Olivier Morice et Laurent
de Caunes, les deux avocats d’Elisabeth Borrel, la veuve du juge Borrel, vont,
selon nos informations, déposer une plainte pour «pression sur
la justice» à l’encontre du porte-parole du Quai d’Orsay, Hervé
Ladsous.

Cette nouvelle procédure
est la troisième en France depuis la mort de Bernard Borrel, en 1995
à Djibouti. A l’instruction de départ, toujours en cours à
Paris, pour rechercher l’auteur et les causes de l’assassinat du petit juge
français, s’est ajoutée une seconde procédure, à
Versailles, pour «subornation de témoin». La cour d’appel
de Versailles voudrait entendre le chef des services secrets de Djibouti,
Hassan Saïd, comme simple témoin. Demande qui a donc vivement
mécontenté le président Omar Guelleh.

L’annonce par le Quai
d’Orsay, le 29 janvier, qu’il allait transmettre une copie du dossier à
Djibouti ne soulève pas la seule indignation des avocats d’Elisabeth
Borrel. Dans un communiqué, le Syndicat de la magistrature (SM, gauche)
dénonce, ce week-end, «une nouvelle immixtion inadmissible de
l’exécutif dans le cours de l’instruction judiciaire concernant l’assassinat
du juge Bernard Borrel». Le SM a saisi le Conseil supérieur de
la magistrature.

Interrogé, le Premier
ministre djiboutien, Dileita Mohed Dileita, défend la position de son
gouvernement : «On ne peut pas accepter, alors que nous entrons en campagne
présidentielle, que notre Président puisse être bafoué,
qu’il soit accusé d’être un assassin.» Le Premier ministre
est formel : «C’est un dossier clair, le corps a été retrouvé
par les militaires français, amené dans un hôpital français,
autopsié, il y a deux juges importants, le juge Le Loire et le juge
Moracchini, qui sont venus ici et ont donné leurs conclusions.

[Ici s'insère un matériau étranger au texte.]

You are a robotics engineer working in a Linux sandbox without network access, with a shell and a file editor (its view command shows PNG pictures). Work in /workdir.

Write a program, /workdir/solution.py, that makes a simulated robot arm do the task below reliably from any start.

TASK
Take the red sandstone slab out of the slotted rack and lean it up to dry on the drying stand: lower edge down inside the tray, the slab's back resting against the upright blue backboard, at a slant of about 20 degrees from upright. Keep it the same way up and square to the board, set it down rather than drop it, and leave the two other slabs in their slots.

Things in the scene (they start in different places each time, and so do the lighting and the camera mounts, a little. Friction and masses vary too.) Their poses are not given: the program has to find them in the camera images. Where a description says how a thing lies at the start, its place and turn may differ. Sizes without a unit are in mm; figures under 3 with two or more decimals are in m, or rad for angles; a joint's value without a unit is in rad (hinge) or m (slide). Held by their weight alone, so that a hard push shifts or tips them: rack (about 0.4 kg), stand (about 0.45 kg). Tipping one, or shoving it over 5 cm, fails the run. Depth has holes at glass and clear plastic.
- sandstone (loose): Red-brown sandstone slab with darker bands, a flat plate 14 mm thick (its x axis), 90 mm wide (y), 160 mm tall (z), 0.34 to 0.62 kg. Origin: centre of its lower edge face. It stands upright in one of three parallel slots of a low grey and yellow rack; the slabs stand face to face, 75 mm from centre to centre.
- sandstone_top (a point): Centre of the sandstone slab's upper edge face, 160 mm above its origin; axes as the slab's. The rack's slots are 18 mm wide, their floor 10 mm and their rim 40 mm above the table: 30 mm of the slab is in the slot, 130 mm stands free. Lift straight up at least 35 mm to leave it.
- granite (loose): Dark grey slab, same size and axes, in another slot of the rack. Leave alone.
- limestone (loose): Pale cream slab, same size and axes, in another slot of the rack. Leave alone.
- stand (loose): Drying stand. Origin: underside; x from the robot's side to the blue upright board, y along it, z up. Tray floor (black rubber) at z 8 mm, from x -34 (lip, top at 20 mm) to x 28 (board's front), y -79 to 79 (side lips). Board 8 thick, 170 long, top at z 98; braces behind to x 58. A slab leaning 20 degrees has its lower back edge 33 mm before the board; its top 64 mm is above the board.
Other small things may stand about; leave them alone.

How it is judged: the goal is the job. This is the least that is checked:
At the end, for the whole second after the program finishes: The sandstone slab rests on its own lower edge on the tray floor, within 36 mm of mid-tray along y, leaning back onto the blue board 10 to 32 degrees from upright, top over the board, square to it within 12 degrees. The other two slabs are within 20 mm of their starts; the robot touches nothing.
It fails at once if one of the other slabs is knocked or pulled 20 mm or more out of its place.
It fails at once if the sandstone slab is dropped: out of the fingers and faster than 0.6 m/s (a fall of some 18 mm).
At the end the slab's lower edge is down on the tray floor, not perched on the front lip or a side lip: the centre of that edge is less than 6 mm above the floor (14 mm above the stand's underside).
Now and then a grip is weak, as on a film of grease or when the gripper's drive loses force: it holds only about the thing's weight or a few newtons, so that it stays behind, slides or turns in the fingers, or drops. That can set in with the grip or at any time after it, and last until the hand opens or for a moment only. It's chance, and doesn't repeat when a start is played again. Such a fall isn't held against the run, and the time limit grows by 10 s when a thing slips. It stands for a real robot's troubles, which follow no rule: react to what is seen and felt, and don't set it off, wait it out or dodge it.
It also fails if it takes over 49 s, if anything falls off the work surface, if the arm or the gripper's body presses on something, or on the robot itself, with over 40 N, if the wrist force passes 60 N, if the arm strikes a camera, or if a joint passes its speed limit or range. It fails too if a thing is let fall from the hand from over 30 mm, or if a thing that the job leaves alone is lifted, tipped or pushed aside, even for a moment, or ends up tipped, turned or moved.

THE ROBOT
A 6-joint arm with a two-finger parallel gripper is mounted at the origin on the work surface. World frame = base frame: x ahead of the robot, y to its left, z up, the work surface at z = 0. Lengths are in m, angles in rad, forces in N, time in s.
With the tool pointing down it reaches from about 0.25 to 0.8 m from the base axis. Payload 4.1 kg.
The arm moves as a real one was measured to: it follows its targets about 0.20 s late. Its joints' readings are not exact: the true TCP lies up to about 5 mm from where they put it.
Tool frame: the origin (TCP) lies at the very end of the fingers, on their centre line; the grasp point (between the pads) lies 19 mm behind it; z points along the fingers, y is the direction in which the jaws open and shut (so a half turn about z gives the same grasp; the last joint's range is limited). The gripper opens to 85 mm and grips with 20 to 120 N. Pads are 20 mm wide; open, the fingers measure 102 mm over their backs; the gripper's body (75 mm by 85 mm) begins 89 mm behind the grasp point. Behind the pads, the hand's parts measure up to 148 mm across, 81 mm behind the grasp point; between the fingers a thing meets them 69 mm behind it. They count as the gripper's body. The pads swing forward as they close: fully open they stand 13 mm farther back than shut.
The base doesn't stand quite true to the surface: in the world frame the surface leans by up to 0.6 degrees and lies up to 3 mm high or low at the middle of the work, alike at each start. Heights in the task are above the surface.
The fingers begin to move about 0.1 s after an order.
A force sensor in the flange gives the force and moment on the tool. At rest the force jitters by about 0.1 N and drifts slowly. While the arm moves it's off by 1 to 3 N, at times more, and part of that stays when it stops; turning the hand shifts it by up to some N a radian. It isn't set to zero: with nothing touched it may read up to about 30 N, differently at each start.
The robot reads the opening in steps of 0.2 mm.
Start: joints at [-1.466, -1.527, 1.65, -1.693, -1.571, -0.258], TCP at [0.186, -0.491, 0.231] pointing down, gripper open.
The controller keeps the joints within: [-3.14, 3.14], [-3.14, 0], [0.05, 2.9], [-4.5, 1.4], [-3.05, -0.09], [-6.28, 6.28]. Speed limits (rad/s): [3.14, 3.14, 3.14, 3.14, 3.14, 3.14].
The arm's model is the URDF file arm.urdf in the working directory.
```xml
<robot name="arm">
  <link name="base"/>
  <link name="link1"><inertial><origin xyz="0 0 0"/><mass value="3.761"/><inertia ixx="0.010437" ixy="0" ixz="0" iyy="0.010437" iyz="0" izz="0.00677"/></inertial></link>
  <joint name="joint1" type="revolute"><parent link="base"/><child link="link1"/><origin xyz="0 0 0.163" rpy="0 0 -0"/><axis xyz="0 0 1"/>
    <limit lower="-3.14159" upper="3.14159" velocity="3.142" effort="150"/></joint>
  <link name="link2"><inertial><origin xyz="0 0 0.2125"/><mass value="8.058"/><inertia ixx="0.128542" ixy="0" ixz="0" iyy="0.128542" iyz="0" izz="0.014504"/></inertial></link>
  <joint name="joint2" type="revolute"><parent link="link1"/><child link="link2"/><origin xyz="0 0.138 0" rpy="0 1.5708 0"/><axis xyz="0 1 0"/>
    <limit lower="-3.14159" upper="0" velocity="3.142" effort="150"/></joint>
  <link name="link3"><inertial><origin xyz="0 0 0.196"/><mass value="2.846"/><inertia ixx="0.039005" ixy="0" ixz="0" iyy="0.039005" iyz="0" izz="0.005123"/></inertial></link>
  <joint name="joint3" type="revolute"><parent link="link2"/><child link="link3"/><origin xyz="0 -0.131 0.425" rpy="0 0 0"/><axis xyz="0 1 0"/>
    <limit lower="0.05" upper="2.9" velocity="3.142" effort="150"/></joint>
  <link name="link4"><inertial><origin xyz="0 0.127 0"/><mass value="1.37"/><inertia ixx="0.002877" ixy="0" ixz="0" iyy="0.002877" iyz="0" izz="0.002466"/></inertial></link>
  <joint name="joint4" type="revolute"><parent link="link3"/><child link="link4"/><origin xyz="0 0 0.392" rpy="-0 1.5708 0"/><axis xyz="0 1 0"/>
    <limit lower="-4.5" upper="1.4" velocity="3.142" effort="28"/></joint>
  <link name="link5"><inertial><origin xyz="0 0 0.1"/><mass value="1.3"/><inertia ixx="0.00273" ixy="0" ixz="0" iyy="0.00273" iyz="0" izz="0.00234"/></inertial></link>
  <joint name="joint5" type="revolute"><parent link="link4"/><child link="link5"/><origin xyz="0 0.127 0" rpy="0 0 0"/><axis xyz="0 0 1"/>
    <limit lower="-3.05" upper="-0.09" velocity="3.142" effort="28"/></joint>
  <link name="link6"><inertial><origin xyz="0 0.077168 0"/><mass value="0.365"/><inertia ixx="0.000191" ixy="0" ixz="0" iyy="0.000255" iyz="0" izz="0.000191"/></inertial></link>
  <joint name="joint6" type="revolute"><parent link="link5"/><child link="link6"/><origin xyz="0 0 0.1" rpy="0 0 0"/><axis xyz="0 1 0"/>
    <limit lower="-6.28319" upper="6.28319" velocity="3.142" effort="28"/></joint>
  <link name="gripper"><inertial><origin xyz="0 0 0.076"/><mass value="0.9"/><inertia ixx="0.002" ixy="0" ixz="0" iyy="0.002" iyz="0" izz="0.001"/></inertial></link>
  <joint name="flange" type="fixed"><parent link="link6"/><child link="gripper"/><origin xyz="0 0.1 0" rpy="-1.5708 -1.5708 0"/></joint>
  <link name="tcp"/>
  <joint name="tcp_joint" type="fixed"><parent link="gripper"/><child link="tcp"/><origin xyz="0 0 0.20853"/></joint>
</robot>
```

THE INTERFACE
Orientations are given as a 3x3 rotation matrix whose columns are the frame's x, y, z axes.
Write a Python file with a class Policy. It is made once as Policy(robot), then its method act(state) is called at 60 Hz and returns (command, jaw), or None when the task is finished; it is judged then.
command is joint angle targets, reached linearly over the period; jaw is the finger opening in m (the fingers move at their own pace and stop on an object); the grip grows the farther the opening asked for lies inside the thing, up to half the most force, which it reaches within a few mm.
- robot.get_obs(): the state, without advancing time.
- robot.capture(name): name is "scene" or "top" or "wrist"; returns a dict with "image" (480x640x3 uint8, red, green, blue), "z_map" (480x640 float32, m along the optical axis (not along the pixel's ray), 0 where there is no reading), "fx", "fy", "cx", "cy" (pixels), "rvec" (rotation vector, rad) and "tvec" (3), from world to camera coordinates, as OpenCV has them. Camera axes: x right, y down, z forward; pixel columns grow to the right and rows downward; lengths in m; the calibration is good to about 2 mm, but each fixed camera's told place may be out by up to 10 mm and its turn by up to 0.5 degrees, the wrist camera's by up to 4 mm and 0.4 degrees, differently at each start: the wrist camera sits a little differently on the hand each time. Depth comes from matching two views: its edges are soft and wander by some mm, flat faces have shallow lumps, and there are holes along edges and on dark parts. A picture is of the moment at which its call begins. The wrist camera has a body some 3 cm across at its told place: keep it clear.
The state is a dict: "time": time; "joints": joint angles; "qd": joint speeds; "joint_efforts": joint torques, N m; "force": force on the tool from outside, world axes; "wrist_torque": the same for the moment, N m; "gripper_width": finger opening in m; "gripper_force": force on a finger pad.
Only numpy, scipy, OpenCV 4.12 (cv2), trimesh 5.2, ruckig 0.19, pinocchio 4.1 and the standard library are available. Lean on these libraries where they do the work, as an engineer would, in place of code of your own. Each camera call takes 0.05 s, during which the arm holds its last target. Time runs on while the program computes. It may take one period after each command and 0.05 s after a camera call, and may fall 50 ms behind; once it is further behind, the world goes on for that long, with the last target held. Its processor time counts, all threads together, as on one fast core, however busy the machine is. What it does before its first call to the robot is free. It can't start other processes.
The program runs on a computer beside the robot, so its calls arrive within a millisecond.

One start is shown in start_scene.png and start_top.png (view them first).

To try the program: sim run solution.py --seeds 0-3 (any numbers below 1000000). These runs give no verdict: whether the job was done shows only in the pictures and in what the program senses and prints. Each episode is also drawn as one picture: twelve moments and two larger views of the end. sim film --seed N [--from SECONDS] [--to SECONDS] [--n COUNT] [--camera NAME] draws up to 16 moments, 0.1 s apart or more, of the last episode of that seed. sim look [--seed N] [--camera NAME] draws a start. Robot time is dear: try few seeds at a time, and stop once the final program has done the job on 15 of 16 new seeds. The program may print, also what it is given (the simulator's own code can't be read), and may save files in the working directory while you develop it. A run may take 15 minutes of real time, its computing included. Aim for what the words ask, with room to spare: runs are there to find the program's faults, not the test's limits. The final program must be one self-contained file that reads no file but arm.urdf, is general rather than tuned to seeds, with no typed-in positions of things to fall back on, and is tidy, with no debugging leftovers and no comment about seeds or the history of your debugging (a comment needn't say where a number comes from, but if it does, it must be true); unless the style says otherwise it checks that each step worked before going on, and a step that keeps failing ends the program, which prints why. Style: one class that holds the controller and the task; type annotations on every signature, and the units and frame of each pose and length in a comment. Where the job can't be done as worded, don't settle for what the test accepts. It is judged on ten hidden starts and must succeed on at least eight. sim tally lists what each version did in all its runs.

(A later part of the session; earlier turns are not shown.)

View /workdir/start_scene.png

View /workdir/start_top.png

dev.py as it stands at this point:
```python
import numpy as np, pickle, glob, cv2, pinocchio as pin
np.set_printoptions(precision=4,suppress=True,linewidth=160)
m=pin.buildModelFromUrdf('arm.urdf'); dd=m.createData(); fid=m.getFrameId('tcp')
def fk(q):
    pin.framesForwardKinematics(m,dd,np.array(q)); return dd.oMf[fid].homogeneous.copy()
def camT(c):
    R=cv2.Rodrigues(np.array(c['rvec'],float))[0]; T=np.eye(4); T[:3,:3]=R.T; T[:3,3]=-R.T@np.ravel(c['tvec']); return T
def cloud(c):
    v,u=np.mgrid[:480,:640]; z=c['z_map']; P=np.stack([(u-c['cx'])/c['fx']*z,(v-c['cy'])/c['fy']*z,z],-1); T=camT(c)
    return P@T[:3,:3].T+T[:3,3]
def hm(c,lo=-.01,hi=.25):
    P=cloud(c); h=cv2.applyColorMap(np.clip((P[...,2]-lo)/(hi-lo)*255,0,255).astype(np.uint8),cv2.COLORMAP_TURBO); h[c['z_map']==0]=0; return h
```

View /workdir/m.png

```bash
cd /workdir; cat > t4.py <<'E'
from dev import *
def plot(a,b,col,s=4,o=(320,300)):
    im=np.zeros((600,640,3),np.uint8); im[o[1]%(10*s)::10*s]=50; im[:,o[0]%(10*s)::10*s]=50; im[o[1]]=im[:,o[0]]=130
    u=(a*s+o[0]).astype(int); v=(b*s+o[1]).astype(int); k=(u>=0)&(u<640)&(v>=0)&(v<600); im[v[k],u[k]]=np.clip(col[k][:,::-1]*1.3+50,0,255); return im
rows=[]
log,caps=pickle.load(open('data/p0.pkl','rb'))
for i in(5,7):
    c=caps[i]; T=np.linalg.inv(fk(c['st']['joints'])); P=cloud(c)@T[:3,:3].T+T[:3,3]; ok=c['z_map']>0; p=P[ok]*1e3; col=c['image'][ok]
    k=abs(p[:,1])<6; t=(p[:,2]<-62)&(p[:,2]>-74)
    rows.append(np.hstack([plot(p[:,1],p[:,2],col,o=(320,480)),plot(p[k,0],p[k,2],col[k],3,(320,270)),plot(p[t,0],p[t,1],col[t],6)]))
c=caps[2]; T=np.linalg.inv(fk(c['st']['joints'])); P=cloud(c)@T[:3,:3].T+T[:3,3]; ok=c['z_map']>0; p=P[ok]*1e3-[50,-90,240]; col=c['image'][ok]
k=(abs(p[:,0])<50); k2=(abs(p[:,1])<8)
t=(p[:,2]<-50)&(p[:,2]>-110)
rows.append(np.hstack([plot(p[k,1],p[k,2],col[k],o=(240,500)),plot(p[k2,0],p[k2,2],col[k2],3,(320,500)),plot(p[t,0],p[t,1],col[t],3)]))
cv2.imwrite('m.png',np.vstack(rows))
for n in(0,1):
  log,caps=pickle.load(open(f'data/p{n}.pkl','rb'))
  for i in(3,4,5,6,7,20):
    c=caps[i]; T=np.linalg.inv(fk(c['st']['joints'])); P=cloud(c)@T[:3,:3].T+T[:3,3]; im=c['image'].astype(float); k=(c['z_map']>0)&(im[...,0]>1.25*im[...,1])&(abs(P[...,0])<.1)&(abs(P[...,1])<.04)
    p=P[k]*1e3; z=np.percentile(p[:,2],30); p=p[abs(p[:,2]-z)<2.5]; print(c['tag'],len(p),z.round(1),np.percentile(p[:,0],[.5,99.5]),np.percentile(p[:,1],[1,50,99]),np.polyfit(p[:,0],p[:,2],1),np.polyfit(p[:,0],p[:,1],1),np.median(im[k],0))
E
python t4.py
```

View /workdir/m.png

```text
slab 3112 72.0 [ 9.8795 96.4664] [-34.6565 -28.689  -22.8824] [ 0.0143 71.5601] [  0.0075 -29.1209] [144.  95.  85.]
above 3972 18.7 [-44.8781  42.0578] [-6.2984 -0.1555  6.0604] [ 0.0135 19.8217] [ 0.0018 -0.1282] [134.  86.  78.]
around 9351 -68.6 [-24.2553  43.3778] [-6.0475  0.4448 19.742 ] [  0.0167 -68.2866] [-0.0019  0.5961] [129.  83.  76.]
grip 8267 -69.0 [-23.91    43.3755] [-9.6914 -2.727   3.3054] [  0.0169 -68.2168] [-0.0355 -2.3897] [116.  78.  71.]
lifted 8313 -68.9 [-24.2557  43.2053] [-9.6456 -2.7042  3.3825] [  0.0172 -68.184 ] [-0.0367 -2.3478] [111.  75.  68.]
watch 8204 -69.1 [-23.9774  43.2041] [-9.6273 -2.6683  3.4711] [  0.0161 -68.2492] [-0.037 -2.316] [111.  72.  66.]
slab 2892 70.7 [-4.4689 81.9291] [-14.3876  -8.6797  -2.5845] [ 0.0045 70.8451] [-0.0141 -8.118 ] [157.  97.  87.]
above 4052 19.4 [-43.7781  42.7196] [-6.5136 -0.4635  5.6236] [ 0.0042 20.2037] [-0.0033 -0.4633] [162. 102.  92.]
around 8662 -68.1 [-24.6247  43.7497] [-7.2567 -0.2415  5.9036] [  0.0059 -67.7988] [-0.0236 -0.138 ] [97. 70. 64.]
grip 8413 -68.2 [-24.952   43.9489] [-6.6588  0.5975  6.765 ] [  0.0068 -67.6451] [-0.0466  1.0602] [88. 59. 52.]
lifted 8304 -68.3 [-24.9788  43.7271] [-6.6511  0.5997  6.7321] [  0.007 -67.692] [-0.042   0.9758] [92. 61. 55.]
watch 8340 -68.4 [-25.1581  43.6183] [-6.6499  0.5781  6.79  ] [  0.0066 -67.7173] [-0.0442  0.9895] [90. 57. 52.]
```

Chaque
fois, on revient sur les choses.» Ces deux juges ont cependant été
dessaisis du dossier en juin 2000. Ils sont aujourd’hui remplacés par
la juge Sophie Clément. Nouvelles expertises à l’appui, son
enquête s’éloigne de la thèse du suicide, autrefois privilégiée.
«Nous voulons réagir, avertit enfin le Premier ministre. Le Président
l’a dit, pourquoi voulez-vous qu’on tue un coopérant ? Si on n’est
pas d’accord avec ses actions, nous le mettons dans l’avion et nous le faisons
partir.»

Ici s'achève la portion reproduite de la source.